We are packing to return to Congo. John is filling the humming-bird feeders, here in upstate New York, one last time. The last round of clothes is scraping and sloshing through the washing machine; their next washing will be by hand under our avocado tree in Kinshasa.
I am looking through the pictures that team leaders, Crispin and Maurice, transferred to John just before he left Kindu at the end of May. They show hunters leaving Lomami’s southern forests taking their wire snares and their shot guns.
This bonobo skull was amidst the detritus left in a hunting camp, abandoned when our teams came through on their “sweep” of the forest.
The short emails we have gotten from the middle of Congo continue to be promising. There is progress. The report from Crispin and Maurice, too, shows real progress to protect bonobo and stop over-hunting. Is this progress permanent? Can we assure it is not ephemeral?
Tetela hunters leaving the Lomami Forest — hopefully for good. They are taking their bushmeat, but have signed an agreement that they will not come back.
Agreement signed by the Tetela hunters, who came from another province to hunt. By this agreement they say they will not hunt anymore between the Loidjo River and the Lomami River.
Crispin and Maurice hiked from hunting camp to hunting camp on the east bank of the Lomami River, in the land of the Bangengele. Their message was: there are new hunting regulations; these regulations will be enforced. Importantly, Crispin and Maurice were not alone in carrying the message. Local leaders and traditional chiefs called their people to respect the new regulations.
A chief from the village of Tshombe Kilima walked the Bangengele land with Crispin and Maurice, telling “foreign” Tetela hunters to return across the Lomami to their own province. The hunters are holding snare wire and nylon cord.
Honorable Bushiri is a traditional chief and an elected official. By motorbike he went from village to village informing his people that commercial hunting was mining the land of a resource that, if tended, could be the basis for tourism and a national park. Maurice is beside him in the red TL2 shirt.

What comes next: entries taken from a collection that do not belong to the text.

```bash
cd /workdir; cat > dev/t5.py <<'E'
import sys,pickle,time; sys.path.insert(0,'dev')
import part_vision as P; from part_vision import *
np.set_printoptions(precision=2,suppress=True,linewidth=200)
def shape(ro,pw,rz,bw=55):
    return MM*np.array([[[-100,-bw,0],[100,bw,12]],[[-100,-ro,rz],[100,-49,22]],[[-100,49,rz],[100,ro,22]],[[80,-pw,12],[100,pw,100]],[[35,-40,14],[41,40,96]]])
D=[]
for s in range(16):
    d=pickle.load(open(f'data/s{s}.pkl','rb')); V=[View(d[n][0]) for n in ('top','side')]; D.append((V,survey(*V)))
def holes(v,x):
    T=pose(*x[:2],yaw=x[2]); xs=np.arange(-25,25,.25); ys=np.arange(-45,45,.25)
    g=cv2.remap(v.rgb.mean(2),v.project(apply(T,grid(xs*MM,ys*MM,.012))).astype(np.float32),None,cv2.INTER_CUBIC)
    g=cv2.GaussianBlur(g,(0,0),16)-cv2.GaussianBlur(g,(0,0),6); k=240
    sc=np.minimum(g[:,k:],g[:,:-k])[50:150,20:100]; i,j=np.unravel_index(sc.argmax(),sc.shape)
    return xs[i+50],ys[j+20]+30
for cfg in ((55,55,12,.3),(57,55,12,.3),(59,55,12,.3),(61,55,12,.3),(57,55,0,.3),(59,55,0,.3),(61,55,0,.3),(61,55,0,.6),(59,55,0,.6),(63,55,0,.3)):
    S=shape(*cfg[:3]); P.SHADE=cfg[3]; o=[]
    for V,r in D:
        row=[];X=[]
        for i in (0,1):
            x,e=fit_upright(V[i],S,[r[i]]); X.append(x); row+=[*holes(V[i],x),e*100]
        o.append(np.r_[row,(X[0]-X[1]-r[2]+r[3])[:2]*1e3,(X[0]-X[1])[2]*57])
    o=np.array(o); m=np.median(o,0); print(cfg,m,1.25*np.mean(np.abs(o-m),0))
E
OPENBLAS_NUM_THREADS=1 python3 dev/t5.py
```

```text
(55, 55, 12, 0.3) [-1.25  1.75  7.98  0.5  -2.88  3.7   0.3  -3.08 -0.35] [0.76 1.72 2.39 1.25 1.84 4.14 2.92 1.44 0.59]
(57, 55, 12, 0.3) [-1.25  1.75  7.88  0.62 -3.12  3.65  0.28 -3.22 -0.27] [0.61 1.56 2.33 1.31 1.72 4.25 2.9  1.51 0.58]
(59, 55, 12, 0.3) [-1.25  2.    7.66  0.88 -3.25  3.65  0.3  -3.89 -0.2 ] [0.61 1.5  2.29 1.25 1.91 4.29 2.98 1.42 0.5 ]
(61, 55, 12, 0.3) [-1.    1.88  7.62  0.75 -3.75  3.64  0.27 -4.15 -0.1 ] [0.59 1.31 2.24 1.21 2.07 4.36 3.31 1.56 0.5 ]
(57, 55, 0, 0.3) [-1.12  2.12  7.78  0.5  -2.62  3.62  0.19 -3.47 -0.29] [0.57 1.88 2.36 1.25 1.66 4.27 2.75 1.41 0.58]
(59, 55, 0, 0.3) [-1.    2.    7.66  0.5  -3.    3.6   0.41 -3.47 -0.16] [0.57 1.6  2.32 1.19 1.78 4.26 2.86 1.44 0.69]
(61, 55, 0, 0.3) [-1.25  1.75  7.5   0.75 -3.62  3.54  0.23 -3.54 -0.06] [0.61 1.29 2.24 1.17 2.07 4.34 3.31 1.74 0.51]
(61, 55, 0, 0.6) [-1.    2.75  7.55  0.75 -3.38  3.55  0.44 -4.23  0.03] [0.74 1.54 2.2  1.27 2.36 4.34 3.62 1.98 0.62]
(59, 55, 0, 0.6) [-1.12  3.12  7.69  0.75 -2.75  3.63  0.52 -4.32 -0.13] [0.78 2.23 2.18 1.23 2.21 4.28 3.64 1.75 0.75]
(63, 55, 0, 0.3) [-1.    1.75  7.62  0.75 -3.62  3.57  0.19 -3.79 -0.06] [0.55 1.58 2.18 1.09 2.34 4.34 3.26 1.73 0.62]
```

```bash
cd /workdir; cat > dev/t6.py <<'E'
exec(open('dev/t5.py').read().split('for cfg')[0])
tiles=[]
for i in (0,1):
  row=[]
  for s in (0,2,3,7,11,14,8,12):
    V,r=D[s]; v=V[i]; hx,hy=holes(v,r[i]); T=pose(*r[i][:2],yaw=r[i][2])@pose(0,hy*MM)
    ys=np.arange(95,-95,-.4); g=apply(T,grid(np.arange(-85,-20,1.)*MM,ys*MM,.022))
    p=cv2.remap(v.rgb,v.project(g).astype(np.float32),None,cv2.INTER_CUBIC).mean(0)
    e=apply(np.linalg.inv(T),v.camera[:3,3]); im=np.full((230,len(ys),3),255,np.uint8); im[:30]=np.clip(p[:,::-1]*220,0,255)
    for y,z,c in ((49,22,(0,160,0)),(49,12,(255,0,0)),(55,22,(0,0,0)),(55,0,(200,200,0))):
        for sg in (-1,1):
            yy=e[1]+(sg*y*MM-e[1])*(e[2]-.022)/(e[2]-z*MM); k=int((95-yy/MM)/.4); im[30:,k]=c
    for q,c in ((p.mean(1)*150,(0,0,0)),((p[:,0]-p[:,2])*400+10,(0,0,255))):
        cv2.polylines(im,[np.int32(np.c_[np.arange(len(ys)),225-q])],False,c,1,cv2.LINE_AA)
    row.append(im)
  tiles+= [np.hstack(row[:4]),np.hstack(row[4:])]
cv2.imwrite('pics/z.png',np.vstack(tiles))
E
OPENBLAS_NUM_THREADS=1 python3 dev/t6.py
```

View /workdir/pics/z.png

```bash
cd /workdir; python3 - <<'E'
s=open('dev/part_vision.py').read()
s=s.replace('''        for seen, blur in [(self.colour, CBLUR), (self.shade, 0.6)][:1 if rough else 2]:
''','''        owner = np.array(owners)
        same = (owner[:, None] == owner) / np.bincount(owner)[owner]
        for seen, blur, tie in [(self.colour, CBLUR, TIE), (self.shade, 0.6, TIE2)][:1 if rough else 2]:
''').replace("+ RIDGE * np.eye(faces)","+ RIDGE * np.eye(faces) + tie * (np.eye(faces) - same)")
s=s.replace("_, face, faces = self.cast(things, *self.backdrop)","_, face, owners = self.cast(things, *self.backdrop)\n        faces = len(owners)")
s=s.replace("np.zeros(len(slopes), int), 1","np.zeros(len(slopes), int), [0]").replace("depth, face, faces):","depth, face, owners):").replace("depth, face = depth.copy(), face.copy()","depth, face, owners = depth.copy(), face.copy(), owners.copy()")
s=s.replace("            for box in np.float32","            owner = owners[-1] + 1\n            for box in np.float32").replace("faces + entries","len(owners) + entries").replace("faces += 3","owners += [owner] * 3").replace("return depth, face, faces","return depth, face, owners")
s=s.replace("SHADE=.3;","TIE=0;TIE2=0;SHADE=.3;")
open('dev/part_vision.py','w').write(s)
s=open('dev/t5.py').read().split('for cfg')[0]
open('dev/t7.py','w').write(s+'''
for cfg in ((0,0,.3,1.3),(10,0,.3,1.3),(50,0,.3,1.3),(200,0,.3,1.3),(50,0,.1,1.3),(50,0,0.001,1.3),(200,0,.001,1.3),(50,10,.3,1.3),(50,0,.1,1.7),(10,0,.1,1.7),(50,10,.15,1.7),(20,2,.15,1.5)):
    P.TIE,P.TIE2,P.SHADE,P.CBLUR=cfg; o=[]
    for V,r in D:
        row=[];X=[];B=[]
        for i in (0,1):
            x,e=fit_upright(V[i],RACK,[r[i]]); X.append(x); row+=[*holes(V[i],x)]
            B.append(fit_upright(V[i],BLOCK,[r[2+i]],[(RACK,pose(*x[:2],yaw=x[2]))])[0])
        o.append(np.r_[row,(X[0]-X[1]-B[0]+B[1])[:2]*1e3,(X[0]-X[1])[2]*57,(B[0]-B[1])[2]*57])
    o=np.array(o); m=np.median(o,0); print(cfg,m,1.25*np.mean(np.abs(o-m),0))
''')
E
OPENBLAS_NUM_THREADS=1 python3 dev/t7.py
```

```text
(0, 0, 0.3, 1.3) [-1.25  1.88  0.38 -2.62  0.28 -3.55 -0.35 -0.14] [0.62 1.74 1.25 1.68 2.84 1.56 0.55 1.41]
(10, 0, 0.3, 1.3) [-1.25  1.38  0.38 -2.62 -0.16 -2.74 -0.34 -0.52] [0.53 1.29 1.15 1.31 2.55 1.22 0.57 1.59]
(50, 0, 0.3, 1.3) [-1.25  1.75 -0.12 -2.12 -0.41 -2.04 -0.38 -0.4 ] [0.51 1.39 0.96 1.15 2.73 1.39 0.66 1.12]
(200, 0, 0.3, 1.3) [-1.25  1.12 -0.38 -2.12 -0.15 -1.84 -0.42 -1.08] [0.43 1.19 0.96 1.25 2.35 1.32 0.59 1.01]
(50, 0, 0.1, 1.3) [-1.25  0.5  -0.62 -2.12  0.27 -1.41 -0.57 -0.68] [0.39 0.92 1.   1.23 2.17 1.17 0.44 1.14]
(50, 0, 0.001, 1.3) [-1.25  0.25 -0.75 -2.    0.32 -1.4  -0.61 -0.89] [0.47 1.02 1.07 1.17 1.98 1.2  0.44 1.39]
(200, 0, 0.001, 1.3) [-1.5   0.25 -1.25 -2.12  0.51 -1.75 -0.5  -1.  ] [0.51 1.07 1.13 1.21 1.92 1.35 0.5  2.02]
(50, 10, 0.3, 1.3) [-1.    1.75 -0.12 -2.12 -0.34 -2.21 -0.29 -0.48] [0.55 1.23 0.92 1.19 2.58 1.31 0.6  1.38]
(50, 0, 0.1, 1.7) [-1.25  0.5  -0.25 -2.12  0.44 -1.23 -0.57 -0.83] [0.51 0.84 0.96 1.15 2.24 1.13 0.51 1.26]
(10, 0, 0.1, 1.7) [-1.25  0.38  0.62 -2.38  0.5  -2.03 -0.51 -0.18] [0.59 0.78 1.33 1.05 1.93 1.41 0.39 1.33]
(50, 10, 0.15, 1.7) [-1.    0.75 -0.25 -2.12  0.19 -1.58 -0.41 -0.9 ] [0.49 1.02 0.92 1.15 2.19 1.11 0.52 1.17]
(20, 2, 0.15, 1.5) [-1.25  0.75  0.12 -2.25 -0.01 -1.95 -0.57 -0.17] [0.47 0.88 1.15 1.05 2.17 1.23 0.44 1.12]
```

Perhaps not surprising, Crispin and Maurice found that remote hunting camps hide a sordid face from Congo’s recent rebellion. Here, in the far south of the TL2 landscape, as in the north, some members of the Maimai militias still take refuge.
Yuda, now a bushmeat hunter, was a MaiMai rebel during the rebellion and is said to have killed more than a hundred men.
As hunters they remain indefinitely on the margins of society while supplying town markets with bushmeat. The Congolese government has made efforts to “re-train” some rebels, integrating them into the army, but options for real alternatives are meager in Congo. Yuda’s wartime record makes him something of a social pariah. Temporarily, at least, we could offer him a job as a porter. We offer local hunters short-term employment, too. For them the immediate financial reward is better than hunting. But what is needed is alternative livelihoods that are long-term: when the game is hunted out, their hunting career is finished. But what is the alternative?
Yuda is the porter in the middle, standing next to Crispin who is holding a walking stick and rain poncho.
2 Comments
hallo terese,
these are very promising news. I think especially the south of TL2 is very interesting for both tourism and diversity because here a forest landscape meets a savanna landscape(ecotone). But the center of the forest in the north(Tutu west of Obenge) is also of interest.
Another question. I am searching for material about orchids in DRC and i found almost nothing(only about the mountains in the east). Is the congo bassin so poorly documented or are there not many orchids?
ORCHIDS!!
There are many ! Check the Flora of the Belgian Congo — which became “of Zaire” — now “of DRC”. It has one very large volume on orchids (Came out during the Zaire days) and it is almost certainly incomplete. Many orchids you only see when giant trees crash to the ground with their load of epiphytes. But the included savannas of south TL2 have many ground orchids.
a contact: ewango_corneille@yahoo.com Corneille is an excellent botanist with a keen interest in orchids.
Agreed — time to work more in Province Orientale again and that is where we are heading over these next months!!